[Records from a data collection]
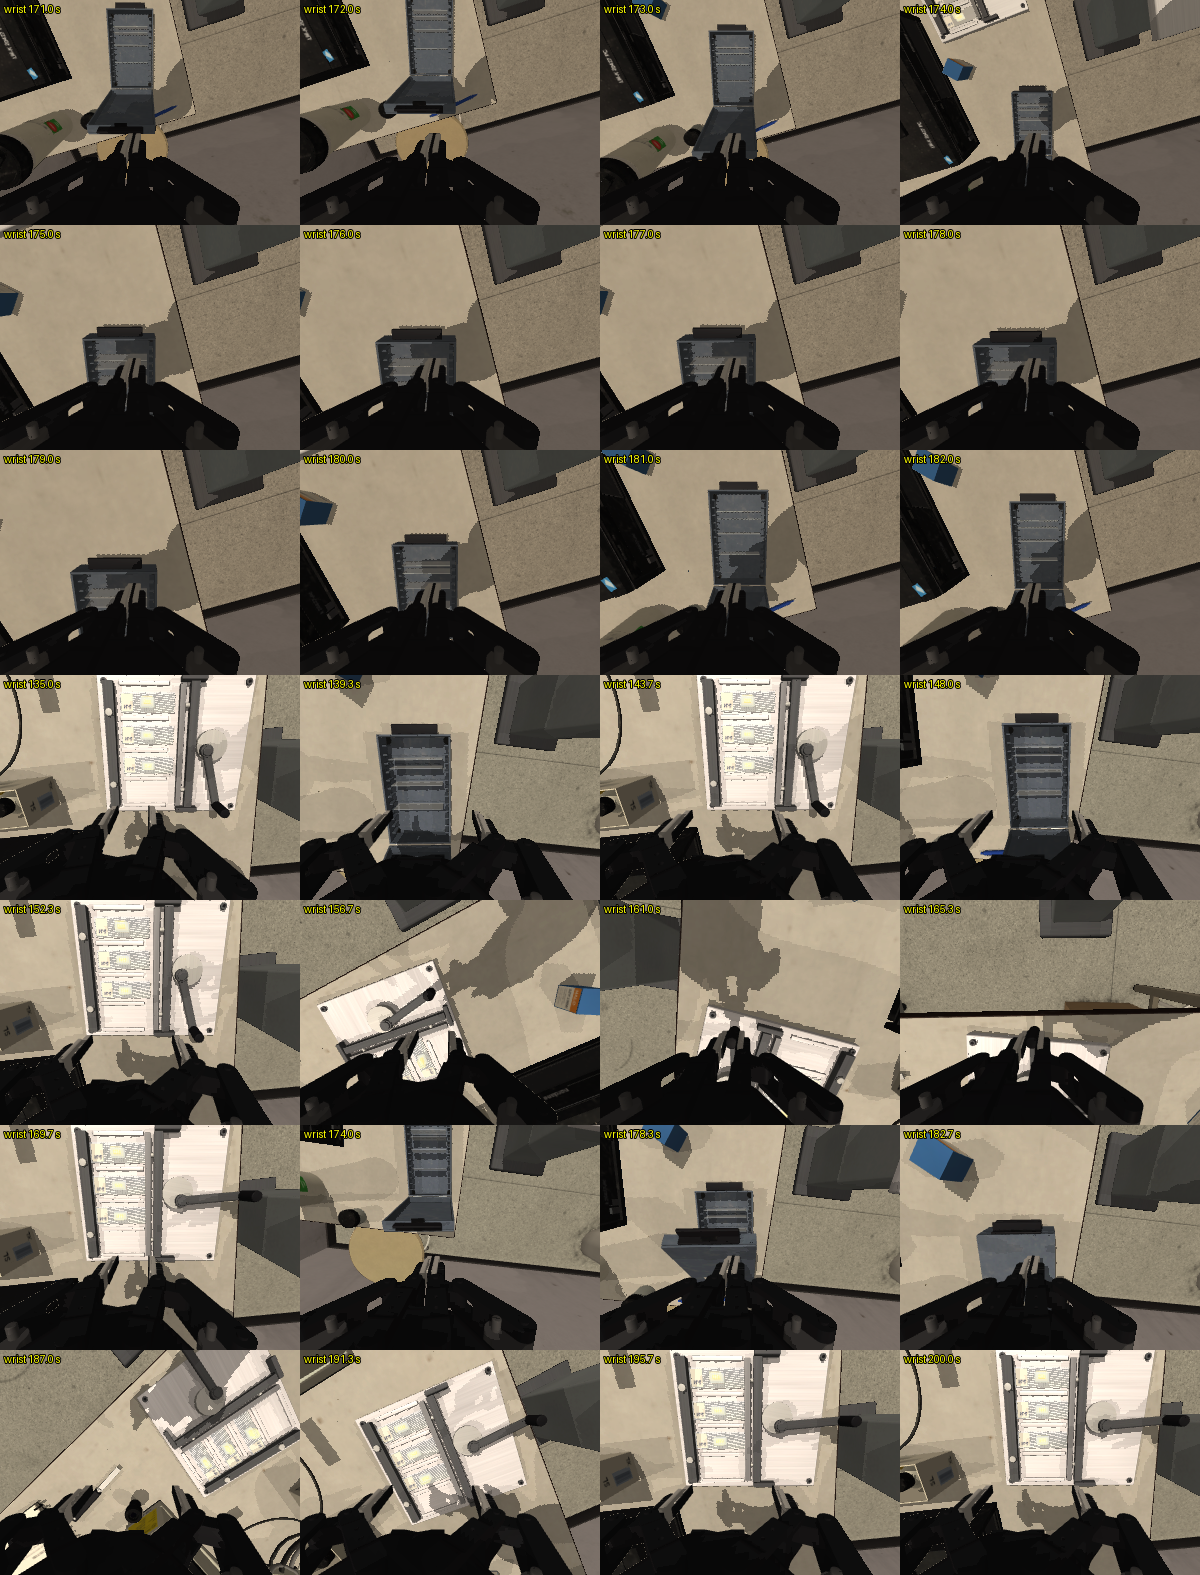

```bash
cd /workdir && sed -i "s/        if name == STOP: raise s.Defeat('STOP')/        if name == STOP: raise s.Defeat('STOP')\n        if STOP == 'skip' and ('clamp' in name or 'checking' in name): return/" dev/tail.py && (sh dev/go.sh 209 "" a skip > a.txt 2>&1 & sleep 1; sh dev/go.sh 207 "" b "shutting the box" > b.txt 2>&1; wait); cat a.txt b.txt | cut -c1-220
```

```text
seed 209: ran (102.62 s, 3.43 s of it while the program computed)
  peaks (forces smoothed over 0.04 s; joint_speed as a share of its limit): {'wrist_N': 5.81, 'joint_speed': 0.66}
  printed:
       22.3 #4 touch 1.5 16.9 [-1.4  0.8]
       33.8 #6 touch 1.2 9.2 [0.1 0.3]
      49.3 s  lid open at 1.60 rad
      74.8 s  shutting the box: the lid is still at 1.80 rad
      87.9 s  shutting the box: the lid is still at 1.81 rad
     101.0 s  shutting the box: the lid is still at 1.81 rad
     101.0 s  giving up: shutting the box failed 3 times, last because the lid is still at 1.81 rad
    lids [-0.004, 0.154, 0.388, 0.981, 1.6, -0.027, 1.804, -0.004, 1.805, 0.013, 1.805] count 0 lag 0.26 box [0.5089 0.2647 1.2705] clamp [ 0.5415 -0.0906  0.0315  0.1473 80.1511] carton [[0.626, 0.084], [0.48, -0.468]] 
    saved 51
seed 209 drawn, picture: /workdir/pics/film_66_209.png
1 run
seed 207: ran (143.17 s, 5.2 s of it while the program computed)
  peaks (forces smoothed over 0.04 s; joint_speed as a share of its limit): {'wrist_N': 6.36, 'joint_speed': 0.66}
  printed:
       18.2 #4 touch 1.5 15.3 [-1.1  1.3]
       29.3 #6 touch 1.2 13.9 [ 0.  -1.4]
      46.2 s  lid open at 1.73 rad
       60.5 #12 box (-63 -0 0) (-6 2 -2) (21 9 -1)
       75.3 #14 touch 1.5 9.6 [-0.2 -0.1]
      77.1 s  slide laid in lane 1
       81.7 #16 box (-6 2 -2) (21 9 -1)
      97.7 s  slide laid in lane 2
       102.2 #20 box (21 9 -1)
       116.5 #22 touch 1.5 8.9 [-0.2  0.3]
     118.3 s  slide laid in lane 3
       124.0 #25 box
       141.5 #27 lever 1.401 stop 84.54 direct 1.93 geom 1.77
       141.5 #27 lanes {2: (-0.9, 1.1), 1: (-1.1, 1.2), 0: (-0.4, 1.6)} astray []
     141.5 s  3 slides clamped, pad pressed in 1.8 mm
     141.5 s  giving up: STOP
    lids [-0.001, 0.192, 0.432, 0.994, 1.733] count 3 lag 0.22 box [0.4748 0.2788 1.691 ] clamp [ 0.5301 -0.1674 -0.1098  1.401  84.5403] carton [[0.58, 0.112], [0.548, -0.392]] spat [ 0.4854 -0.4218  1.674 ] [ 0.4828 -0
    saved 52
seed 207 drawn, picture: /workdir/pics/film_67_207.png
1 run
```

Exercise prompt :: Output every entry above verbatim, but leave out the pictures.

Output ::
```bash
cd /workdir && sed -i "s/        if name == STOP: raise s.Defeat('STOP')/        if name == STOP: raise s.Defeat('STOP')\n        if STOP == 'skip' and ('clamp' in name or 'checking' in name): return/" dev/tail.py && (sh dev/go.sh 209 "" a skip > a.txt 2>&1 & sleep 1; sh dev/go.sh 207 "" b "shutting the box" > b.txt 2>&1; wait); cat a.txt b.txt | cut -c1-220
```

```text
seed 209: ran (102.62 s, 3.43 s of it while the program computed)
  peaks (forces smoothed over 0.04 s; joint_speed as a share of its limit): {'wrist_N': 5.81, 'joint_speed': 0.66}
  printed:
       22.3 #4 touch 1.5 16.9 [-1.4  0.8]
       33.8 #6 touch 1.2 9.2 [0.1 0.3]
      49.3 s  lid open at 1.60 rad
      74.8 s  shutting the box: the lid is still at 1.80 rad
      87.9 s  shutting the box: the lid is still at 1.81 rad
     101.0 s  shutting the box: the lid is still at 1.81 rad
     101.0 s  giving up: shutting the box failed 3 times, last because the lid is still at 1.81 rad
    lids [-0.004, 0.154, 0.388, 0.981, 1.6, -0.027, 1.804, -0.004, 1.805, 0.013, 1.805] count 0 lag 0.26 box [0.5089 0.2647 1.2705] clamp [ 0.5415 -0.0906  0.0315  0.1473 80.1511] carton [[0.626, 0.084], [0.48, -0.468]] 
    saved 51
seed 209 drawn, picture: /workdir/pics/film_66_209.png
1 run
seed 207: ran (143.17 s, 5.2 s of it while the program computed)
  peaks (forces smoothed over 0.04 s; joint_speed as a share of its limit): {'wrist_N': 6.36, 'joint_speed': 0.66}
  printed:
       18.2 #4 touch 1.5 15.3 [-1.1  1.3]
       29.3 #6 touch 1.2 13.9 [ 0.  -1.4]
      46.2 s  lid open at 1.73 rad
       60.5 #12 box (-63 -0 0) (-6 2 -2) (21 9 -1)
       75.3 #14 touch 1.5 9.6 [-0.2 -0.1]
      77.1 s  slide laid in lane 1
       81.7 #16 box (-6 2 -2) (21 9 -1)
      97.7 s  slide laid in lane 2
       102.2 #20 box (21 9 -1)
       116.5 #22 touch 1.5 8.9 [-0.2  0.3]
     118.3 s  slide laid in lane 3
       124.0 #25 box
       141.5 #27 lever 1.401 stop 84.54 direct 1.93 geom 1.77
       141.5 #27 lanes {2: (-0.9, 1.1), 1: (-1.1, 1.2), 0: (-0.4, 1.6)} astray []
     141.5 s  3 slides clamped, pad pressed in 1.8 mm
     141.5 s  giving up: STOP
    lids [-0.001, 0.192, 0.432, 0.994, 1.733] count 3 lag 0.22 box [0.4748 0.2788 1.691 ] clamp [ 0.5301 -0.1674 -0.1098  1.401  84.5403] carton [[0.58, 0.112], [0.548, -0.392]] spat [ 0.4854 -0.4218  1.674 ] [ 0.4828 -0
    saved 52
seed 207 drawn, picture: /workdir/pics/film_67_207.png
1 run
```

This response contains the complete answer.